Brandon:  Fuck yeah, let's do it.

Amanda:  Yeaaaah.

Julia:  Let's goooo.

Eric:  Alright. Now it's 1945 and everyone understands what the One-Shot Derby is about.

Amanda:  Weee.

Julia:  Wooo.

Brandon:  We took down Hitler and then decided to do One-Shot Derby.

Julia:  A celebration.

Amanda:  With all the extra metal we have lying around. 

Brandon:  Women, leave the factories now. 

Eric:  We've—we've renamed the One Shot Derby, the America—the America celebration of taking down Hitler.

Amanda:  Yeah.

Eric:  And also—and also tabletop RPG game. Oh god okay. So this first one—uh we have to get out of this America, this 1940s Americana. 

Amanda:  And I was gonna say what—what can we play that's in like the—the distant past. The past of when our parents were born from 1945. 

Eric:  But it's so far back. The only way we can access it is if we go to our local library and look at a book.

Amanda:  Oh.

Julia:  What?

Eric:  Maybe written by one of those sisters, who like to write books so much about being sad.

Julia:  Was trying to think of any other author besides the one that we're actually talking about. Couldn’t do it. 

Brandon:  Mary Shelley.

Julia:  Mary Shelley.

Eric:  Mary Shelley and her sister Barry Shelley.

Brandon: Virginia Woolf. 

Eric:  So, what we're going to play der— Derby One, this car. So our first One-Shot Derby contestant is Battle of the Brontes by Oliver Darkshire. Just a one-page RPG, you can find it for free online. Shout out to Oliver. We actually played this game once before. We played this with a good friend G, who at the highest level of our Patreon got to play a game with us. And it was so much fun, and we kind of like threw together a bunch of stuff on the fly in terms of fleshing out our characters, that I wanted to like formalize a little bit more to turn this into a real actual play one-shot thing we can do.

Amanda:  We caught a cold on the Moors so many times then that came.

Julia:  Oh my gosh, which so many times. We all got sick on the Moors, and we also drank from the poison well so many times.
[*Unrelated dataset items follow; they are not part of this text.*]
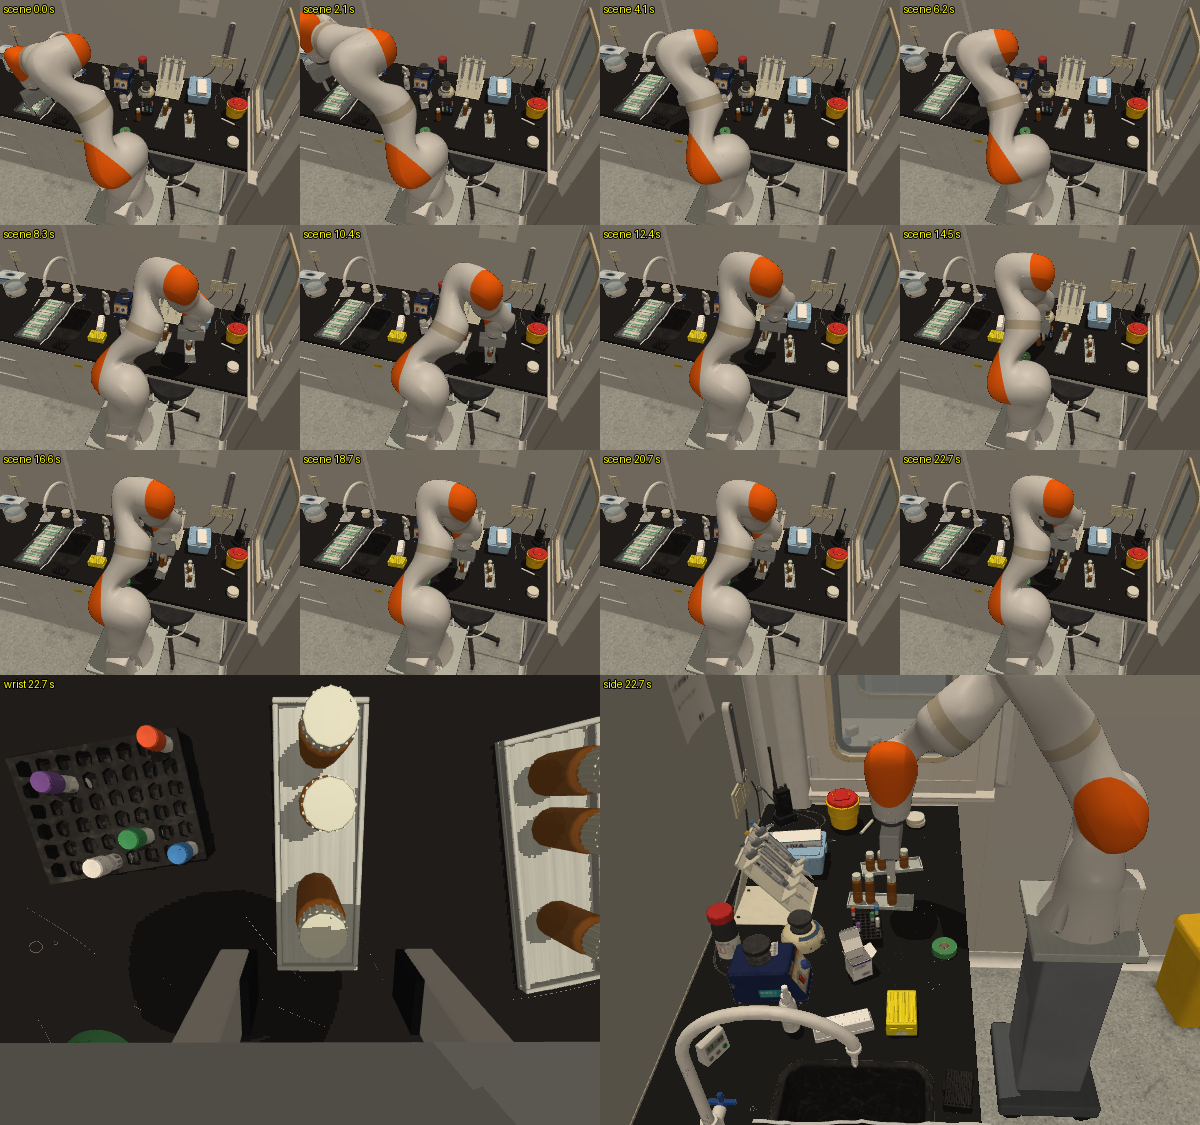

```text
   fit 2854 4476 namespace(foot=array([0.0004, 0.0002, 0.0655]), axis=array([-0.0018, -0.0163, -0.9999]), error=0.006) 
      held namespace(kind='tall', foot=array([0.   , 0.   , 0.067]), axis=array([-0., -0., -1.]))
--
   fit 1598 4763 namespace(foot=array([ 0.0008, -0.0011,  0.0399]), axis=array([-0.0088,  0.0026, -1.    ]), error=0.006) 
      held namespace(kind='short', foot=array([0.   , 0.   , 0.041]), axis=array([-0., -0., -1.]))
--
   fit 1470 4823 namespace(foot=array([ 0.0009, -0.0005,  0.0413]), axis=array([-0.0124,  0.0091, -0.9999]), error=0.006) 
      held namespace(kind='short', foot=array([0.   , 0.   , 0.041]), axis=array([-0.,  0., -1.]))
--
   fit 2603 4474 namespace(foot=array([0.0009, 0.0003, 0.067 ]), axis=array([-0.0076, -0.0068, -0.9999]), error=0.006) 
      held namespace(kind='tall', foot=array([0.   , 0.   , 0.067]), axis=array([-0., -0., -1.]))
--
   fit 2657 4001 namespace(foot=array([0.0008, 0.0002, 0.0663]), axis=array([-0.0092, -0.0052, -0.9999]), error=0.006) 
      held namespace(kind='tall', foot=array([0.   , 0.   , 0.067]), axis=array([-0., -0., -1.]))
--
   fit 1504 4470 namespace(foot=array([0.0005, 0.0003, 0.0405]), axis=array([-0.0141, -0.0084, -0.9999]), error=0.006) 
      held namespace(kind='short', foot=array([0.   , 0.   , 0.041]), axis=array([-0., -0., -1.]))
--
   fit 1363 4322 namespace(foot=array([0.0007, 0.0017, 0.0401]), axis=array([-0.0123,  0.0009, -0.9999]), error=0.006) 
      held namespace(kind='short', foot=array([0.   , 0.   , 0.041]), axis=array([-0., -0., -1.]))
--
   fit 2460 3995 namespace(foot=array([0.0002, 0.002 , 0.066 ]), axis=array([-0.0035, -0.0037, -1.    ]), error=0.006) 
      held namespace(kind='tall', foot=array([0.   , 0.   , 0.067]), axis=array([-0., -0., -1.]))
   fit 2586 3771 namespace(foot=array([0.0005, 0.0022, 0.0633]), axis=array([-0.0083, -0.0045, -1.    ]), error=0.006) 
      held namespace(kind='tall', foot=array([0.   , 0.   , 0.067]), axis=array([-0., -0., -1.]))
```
Brandon:  Why did we keep doing that?

Amanda:  Oh we couldn't stop drinking the poison well.

Eric:  It was so funny. Uh, so.

Brandon:  I didn't realize it was so hard to get your book published in that time, but there's—it's so hard.

Julia:  Especially when you have a brother that keeps burning down your house. 

Amanda:  Yeah.

Eric:  This is all very relevant to the game. This didn’t just come up. This is how you probably play the game and this is gonna be very fun. Again, you can—you can Google if you want to find this game, you can look it up on Google or you can find the link in the episode description. But what I did is, I made an expansion pack for Battle of the Brontes.

Amanda:  It's like the thing that you put your JoyCons into to make a regular controller size—

Eric:  Yeah.

Amanda:  Switch controller.

Eric:  The—I—It's like I added a rumble pack—

Amanda:  Yeah.

Eric:  To battle this one-page Battle of the Brontes. So using some stuff that I've put together from Clear eyes, Full hearts, which is a game I made with Mischa Stanton, a GM lists game about running a high school sports drama. I kind of flesh it out. So now this is Battle of the Bronte's plus Welcome to the Sensibility Dome

Julia:  Jesus.

Amanda:  Can I make a request before we get started? 

Eric:  Uh Sure. 

Amanda:  Can we sort of assign a der—like describe the Derby car of each of these one-shots before we start? Like for the Brontes, I think it would probably be like matte black or a hearse or something.

Brandon:  A hearse.

Amanda:  I think that'd be very fun.

Julia:  Well, I crocheted all these doilies, and now it's covered in doilies. 

Amanda:  Yes, but they're black for—for death.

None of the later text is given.